Descentralización y hambre cero
Luis Pedro España
Lunes, 13 de agosto de 2012
Según un estudio de la Ucab, 42% de las personas en pobreza extrema vive
en centros poblados de menos de 10.000 habitantes. Por el contrario,
solo 6% habita en la Gran Caracas. La pobreza extrema, como fenómeno que
todavía alcanza a un inaceptable número de familias venezolanas, se
concentra en las zonas rurales. No podía ser de otro modo.
En el campo (en los desolados y olvidados campos deberíamos decir) lo
normal es la falta de oportunidades para el estudio o para el trabajo,
únicas llaves para salir de la pobreza, así como también es común la
precariedad de los servicios públicos, los problemas con las viviendas,
la falta de acceso a la información, a los servicios financieros, se
tienen dificultades para acceder a las tecnologías de la comunicación, y
persisten un sinfín de problemas que no solo abarcan las restricciones
materiales, sino que incluyen relaciones de poder abusivas, el
tradicionalismo cultural que resta creatividad y las inequidades de
género, entre muchos otros.
La pobreza en el campo es mucho más severa que en la ciudad. Aunque la
mirada bucólica del campo pareciera indicar lo contrario, a diferencia
de la agresividad y la rudeza que muestran las barriadas populares
urbanas, detrás del apacible paisaje de la naturaleza se esconde la
indefensión de niños, mujeres, hombres y ancianos que están desprovistos
de seguridades materiales para procurarse los bienes y servicios con los
cuales satisfacer las necesidades básicas.
Pudiéramos hacer una larga descripción de las condiciones de la pobreza
rural en Venezuela, pero preferiríamos utilizar el espacio para
discernir sobre la forma de enfrentarla. Partimos del principio de que
la pobreza rural, a diferencia de la urbana, tiene lugar en condiciones
muy específicas.
Los obstáculos para su superación se concentran en elementos
particulares. Piénsese en un poblado llanero y cómo la economía del
conuco, cuando no hay actividad agroindustrial o ganadera eficiente y
productiva, pasa a ser una práctica de subsistencia que reproduce el
círculo de la pobreza.
Familias sin oportunidades producen descendencia sin atributos desde los
cuales cambiar el medio en el que les tocó nacer. De forma similar un
pueblo pesquero puede estar sometido a relaciones de poder nada
equitativas para sacar su producción al mercado o limitado en sus
niveles de productividad por el poco acceso a la tecnología, bienes de
capital y formación de su fuerza de trabajo.
Los dos ejemplos anteriores, como muchos otros que podrían relatarse,
dan cuenta de situaciones reproductivas de un mal social que solo con
una intervención precisa (en forma de inversión, formación y asimilación
local de nuevas tecnologías) puede comenzar a solucionarse.

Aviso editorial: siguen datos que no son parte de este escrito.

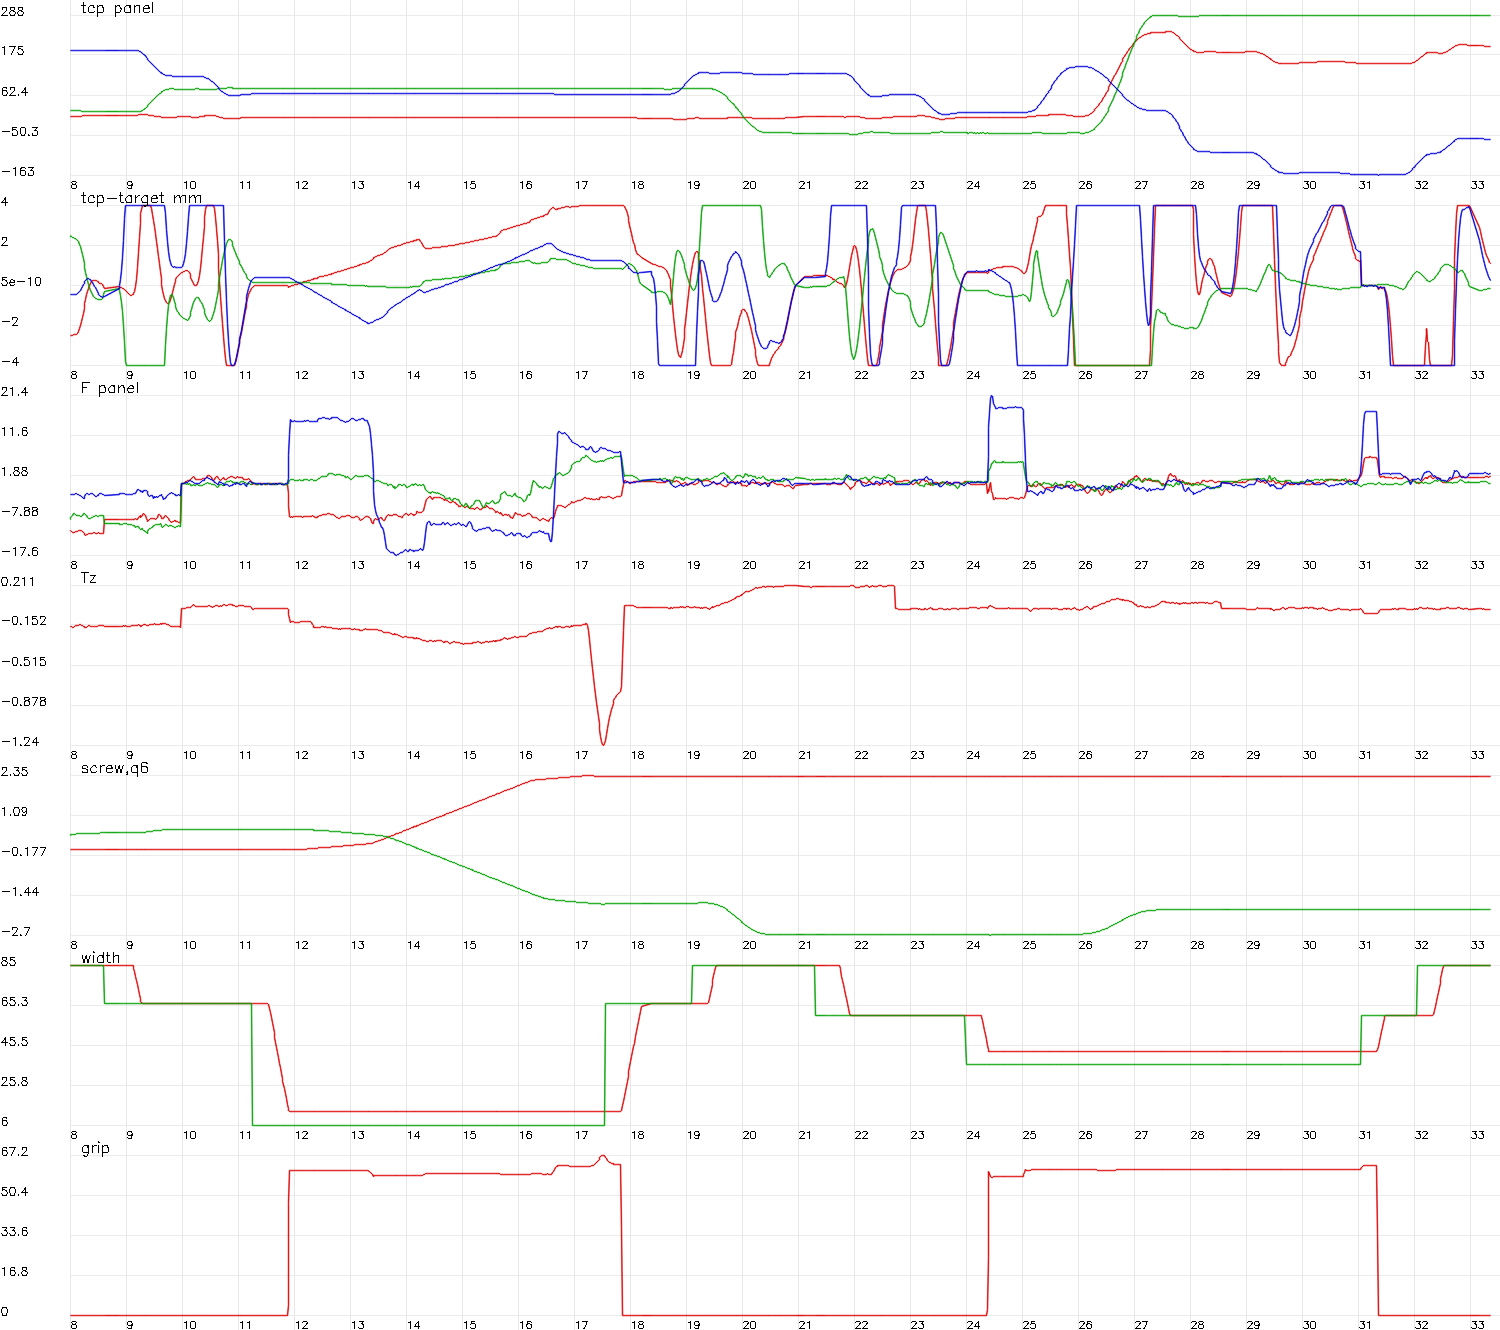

En las zonas rurales, a diferencia de las ciudades donde existe mucho
más acceso y oportunidades (aunque estas siempre pueden y deben
aumentarse para combatir la pobreza urbana), se carece de espacios
productivos para generar riqueza. En las ciudades, la pobreza requiere
de intervenciones sociales, de acciones para incrementar el capital
humano de la población en pobreza, de forma tal de que puedan acceder a
las oportunidades que, en mayor escala, suelen brindar los centros con
mayor concentración poblacional.
En el campo, el combate a la pobreza se convierte en un problema de
desarrollo local, no solo consiste en generar servicios sociales
(educación, salud y seguridad) que puedan ser acumulados por sus
habitantes. Ellos también requieren de las oportunidades económicas para
ganarse la vida y generar riqueza.
Si la superación de la pobreza en el campo necesita de políticas de
desarrollo local, entonces los servicios que puedan prestar la escuela,
el ambulatorio y una que otra ayuda focalizada serán necesarios pero
insuficientes.
Hace falta dinamizar la actividad económica, propiciar inversiones y
desarrollar los servicios públicos que familias y empresas necesitan,
los primeros para elevar su calidad de vida y los segundos para ser
productivos.
En definitiva, se trata de confeccionar planes de desarrollo local que
solo se pueden concebir y llevar adelante si se realizan de forma
descentralizada, acercando el poder político y las inversiones
económicas a la especificidad de nuestros pueblos, y no, como
erróneamente se ha pretendido hacer en Venezuela, desde una
planificación central que tiene por límite la falta de conocimiento y
seguimiento de las especificidades de cada localidad.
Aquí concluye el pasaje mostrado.